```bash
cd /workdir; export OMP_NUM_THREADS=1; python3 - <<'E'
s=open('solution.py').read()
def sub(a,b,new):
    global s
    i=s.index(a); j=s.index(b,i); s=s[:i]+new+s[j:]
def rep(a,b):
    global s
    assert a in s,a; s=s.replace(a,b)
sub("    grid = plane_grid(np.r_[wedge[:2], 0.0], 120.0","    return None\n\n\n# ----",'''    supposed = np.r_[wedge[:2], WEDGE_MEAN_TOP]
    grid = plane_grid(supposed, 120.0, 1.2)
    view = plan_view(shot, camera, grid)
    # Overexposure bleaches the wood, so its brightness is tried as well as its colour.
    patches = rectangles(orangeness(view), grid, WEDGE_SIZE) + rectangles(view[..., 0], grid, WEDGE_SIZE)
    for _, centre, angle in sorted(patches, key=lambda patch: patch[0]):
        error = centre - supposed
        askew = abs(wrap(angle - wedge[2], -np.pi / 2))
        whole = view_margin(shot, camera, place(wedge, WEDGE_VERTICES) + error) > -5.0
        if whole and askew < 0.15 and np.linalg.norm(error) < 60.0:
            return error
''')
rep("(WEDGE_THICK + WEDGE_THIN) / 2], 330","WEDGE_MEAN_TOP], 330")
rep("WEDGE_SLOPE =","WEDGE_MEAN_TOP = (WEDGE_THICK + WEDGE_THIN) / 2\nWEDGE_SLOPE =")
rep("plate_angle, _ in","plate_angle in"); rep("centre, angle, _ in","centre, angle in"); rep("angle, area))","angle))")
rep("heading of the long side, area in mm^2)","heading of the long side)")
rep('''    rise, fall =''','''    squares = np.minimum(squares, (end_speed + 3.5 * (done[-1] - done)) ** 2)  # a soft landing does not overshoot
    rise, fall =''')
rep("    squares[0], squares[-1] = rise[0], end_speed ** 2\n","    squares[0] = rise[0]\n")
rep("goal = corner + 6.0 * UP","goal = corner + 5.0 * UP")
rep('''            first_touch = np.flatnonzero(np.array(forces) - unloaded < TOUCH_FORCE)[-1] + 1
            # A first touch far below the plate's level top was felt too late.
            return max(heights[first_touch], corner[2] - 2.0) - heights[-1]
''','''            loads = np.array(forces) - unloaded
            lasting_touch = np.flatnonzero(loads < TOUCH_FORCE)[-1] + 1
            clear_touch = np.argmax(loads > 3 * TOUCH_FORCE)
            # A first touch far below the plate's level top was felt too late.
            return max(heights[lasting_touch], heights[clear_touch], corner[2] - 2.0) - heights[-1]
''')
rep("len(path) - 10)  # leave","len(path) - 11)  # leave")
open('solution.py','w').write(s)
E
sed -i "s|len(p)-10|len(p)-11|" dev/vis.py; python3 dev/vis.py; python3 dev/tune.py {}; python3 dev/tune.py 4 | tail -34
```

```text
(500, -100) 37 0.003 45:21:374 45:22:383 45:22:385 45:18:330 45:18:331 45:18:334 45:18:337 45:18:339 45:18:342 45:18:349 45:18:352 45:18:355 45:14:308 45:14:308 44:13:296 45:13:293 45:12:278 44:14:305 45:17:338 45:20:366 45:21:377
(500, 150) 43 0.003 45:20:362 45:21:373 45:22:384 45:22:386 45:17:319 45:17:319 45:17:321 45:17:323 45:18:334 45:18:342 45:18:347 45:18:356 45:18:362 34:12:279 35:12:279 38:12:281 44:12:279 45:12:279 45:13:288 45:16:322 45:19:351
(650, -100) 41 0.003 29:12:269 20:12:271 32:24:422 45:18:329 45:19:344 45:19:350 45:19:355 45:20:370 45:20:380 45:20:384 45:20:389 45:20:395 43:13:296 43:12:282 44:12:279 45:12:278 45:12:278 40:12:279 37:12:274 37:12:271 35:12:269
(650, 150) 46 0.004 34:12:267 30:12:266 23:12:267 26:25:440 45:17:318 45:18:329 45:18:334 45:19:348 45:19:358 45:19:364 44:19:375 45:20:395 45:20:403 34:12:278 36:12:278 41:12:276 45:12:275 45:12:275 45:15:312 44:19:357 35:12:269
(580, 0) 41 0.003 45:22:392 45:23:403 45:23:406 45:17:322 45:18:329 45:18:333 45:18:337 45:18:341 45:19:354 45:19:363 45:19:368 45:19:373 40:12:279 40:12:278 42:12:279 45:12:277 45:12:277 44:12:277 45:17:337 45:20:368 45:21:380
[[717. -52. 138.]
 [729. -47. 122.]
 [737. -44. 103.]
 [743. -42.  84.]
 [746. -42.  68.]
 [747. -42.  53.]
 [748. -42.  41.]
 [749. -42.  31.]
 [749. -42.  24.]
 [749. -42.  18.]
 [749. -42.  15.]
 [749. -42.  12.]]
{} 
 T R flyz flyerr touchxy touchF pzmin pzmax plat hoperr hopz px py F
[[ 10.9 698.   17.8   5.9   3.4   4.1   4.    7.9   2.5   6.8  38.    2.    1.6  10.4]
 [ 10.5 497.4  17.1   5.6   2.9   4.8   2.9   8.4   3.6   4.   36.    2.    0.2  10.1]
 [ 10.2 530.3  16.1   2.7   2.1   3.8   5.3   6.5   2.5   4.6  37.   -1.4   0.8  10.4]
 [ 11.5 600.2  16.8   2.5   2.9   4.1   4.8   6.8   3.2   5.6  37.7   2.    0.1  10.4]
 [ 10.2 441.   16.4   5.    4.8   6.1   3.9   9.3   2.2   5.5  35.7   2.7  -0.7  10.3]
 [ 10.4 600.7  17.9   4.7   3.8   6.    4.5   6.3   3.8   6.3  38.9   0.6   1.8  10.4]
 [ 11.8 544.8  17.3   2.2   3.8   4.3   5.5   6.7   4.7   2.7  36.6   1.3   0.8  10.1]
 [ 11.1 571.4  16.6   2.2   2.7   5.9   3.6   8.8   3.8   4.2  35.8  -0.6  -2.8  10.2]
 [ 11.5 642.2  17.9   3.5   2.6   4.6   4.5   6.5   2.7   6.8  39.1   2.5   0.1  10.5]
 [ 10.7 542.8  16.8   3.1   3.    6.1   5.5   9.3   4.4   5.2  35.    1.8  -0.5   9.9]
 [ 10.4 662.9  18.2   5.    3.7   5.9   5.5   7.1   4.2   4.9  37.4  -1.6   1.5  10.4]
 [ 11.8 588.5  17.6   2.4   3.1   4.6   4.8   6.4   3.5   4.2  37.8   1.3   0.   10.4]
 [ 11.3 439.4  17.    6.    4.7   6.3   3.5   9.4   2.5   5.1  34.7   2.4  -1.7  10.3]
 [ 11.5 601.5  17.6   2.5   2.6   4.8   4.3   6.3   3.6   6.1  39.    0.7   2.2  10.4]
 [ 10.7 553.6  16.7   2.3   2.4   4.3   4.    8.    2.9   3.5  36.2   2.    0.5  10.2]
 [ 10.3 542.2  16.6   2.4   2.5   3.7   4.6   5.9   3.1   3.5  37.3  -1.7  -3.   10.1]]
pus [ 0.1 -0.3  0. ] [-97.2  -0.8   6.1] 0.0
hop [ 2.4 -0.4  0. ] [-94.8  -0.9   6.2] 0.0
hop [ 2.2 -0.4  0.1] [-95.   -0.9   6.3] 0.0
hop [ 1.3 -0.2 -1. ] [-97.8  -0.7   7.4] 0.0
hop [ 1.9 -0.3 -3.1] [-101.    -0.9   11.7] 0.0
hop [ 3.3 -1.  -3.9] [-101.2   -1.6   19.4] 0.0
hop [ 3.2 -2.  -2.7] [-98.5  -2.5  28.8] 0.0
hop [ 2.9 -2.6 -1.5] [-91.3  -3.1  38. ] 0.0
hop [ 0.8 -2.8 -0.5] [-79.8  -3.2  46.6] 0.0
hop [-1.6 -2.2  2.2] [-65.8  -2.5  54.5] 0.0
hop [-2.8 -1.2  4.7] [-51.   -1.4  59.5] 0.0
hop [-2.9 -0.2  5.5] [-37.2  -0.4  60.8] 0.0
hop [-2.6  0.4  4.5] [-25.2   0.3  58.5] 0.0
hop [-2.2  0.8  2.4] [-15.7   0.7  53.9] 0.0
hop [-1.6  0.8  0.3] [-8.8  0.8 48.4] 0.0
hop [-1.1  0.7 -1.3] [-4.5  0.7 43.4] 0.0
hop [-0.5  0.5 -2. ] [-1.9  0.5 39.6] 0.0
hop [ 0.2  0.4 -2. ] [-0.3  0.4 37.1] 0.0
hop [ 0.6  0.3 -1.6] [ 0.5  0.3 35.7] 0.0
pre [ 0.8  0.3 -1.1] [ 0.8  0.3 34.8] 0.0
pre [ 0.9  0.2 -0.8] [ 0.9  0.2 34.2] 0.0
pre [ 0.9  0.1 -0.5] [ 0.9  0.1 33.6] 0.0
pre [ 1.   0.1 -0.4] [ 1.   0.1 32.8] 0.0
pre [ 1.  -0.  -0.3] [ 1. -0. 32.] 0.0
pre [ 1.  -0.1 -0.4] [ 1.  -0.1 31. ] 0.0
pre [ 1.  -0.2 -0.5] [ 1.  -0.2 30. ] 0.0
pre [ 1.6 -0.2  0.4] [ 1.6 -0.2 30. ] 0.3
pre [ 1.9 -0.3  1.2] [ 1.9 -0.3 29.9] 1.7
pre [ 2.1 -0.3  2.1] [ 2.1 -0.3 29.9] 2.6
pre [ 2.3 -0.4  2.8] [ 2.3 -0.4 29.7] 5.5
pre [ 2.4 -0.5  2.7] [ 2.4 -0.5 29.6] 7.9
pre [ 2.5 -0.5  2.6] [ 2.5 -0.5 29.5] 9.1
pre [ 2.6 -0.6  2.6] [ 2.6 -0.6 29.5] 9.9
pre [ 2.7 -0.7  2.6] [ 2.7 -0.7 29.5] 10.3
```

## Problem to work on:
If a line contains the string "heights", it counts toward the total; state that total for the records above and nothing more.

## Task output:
2